Indemnification of Directors and Officers


Nevada Corporation Law permits a corporation organized under Nevada Law to
indemnify directors and officers with respect to any matter in which the
director or officer acted in good faith and in a manner he reasonably believed
to be not improper.

Insofar as indemnification for liabilities arising under the Securities Act of
1933 (the "Act") may be permitted to directors, officers and controlling persons
of the Company pursuant to the foregoing provisions, or otherwise, the Company
has been advised that in the opinion of the Securities and Exchange Commission
such indemnification is against public policy as expressed in the Act and is,
therefore unenforceable.

Other Expenses of Issuance and Distribution

Related to the securities being registered. The expenses shall be paid by the
Registrant.


SEC Registration Fee                $   1,071.50
Printing and Engraving Expenses     $   2,000.00
Legal Fees and Expenses             $  25,000.00
Accounting Fees and Expenses        $  15.000.00
Transfer Agent Fees                 $   2,000.00
Blue Sky Fees                       $   2,000.00
Miscellaneous                       $   5,000.00

                                    ------------
Total                               $  52,071.50

Recent Sales of Unregistered Securities

     A total of 27,148,336 shares of common stock, par value $.001 (the
"Shares"), have been issued by the Company since July 31, 1998 for cash or
services rendered to the Company, absent registration under the Securities Act
of 1933, as amended (the "Securities Act"). Part of these shares were offered
pursuant to the exemption provided by Rule 504 of Regulation D (10,523,336
Shares) where such offering price in the aggregate did not exceed $1,000,000 and
all purchasers were accredited investors as defined in Rule 501(a) of Regulation
D, with the remaining shares offered pursuant to the exemption provided by
Section 4(2) of the Securities Act for transactions by an issuer not involving a
public offering for payment of services provided by vendors and/or consultants.
The Shares issued are as follows.


     In August, 1998, the Company issued 1,000,000 restricted Shares to Big Rock
Marketing Group for cash at $.027 per share or $27,000. Additionally, 420,000
restricted Shares were issued to Chelsey Technology Corp. for services valued at
$.027 per share (a 55% discount to market) which amounted to
<PAGE>

$11,340 as payment for public relations services rendered to the Company and
represented fair value for services rendered. The above shares were issued
pursuant to the exemption provided for under Section 4(2) of the Securities Act
of 1933, as amended, as a "transaction not involving a public offering."

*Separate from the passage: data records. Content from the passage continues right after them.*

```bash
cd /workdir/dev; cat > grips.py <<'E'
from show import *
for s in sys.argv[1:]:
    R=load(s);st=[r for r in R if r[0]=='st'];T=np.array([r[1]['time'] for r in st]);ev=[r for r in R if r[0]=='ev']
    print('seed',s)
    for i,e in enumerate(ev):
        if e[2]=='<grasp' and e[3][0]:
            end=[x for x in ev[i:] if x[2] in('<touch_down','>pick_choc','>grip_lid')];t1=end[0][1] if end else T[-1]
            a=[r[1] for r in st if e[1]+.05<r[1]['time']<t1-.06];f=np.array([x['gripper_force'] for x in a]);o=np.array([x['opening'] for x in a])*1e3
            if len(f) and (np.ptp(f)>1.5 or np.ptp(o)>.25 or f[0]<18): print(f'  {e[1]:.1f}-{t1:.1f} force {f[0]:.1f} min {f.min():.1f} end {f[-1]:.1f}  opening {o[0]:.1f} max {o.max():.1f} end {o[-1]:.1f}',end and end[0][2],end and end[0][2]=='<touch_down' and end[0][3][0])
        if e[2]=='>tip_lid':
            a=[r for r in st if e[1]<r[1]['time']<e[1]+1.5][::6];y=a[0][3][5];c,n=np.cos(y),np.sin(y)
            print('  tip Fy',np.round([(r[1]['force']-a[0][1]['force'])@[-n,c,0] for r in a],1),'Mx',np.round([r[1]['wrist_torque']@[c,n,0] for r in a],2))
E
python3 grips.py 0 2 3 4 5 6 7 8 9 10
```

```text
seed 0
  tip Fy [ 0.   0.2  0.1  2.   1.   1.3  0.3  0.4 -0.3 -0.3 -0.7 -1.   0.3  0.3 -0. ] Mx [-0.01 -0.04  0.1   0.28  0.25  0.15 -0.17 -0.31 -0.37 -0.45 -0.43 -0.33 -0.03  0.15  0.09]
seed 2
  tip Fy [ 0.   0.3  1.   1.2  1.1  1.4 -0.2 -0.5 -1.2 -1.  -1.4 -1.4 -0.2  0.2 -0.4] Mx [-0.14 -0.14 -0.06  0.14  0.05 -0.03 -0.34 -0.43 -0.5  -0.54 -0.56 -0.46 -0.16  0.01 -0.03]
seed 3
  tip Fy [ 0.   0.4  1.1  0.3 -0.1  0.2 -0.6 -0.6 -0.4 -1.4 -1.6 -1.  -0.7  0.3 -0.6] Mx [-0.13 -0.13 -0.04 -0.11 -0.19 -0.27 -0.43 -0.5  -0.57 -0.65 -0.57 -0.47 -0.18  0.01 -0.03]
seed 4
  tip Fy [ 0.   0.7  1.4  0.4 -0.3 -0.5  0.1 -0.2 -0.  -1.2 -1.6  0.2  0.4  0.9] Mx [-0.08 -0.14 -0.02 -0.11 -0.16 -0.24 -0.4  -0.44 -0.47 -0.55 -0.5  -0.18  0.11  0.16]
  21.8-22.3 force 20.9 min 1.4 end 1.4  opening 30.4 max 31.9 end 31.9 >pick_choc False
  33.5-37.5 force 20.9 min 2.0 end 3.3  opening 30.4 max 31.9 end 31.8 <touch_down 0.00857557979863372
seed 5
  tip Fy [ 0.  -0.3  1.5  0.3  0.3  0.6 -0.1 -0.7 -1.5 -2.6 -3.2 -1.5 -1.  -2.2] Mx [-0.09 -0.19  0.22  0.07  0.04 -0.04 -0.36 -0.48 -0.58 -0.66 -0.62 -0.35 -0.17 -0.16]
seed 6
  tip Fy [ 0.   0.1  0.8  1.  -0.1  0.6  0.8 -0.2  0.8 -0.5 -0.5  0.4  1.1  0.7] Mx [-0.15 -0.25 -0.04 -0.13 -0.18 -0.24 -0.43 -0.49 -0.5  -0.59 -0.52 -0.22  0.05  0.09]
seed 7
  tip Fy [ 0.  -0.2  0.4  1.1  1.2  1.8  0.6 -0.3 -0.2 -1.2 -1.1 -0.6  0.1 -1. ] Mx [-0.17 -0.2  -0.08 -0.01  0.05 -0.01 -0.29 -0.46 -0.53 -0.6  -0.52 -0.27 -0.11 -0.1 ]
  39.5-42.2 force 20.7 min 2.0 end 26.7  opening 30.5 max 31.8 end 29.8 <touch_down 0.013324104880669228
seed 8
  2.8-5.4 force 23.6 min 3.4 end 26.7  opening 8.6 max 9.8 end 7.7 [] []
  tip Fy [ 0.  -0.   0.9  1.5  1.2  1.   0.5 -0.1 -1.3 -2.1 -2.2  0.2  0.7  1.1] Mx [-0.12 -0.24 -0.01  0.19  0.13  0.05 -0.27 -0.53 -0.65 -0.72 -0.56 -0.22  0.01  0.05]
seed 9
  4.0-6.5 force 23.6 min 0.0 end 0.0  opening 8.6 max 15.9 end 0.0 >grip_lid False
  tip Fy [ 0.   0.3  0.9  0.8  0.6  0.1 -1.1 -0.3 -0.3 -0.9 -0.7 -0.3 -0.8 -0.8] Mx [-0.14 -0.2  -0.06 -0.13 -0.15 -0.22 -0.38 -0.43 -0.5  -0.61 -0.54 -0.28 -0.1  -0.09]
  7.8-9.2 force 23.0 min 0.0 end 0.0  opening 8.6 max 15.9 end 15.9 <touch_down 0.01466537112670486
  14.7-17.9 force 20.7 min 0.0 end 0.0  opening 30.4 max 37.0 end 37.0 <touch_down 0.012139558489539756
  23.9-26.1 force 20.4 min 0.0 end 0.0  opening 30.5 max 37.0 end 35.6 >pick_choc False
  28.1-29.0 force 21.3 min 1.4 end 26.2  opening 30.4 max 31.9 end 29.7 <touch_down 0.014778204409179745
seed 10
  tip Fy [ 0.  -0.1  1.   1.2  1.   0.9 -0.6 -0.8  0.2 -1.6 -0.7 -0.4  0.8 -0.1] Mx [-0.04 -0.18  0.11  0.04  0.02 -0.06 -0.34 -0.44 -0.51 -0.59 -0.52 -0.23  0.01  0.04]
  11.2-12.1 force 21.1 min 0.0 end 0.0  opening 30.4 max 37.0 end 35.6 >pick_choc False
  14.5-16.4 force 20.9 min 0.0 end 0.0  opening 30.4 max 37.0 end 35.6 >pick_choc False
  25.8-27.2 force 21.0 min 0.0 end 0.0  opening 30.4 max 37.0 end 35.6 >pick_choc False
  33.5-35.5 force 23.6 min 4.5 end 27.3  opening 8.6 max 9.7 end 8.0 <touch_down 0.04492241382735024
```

     In October, 1998, the Company issued 1,000,000 restricted Shares to Big
Rock Marketing Group for cash at $.027 per share. 500,000 restricted Shares were
issued to P. Daoust valued at $.027 per Share (approximately 50% of market
value) as compensation for public relations services rendered to the Company and
represented fair value for services rendered. The above shares were issued
pursuant to the exemption provided for under Section 4(2) of the Securities Act
of 1933, as amended, as a "transaction not involving a public offering."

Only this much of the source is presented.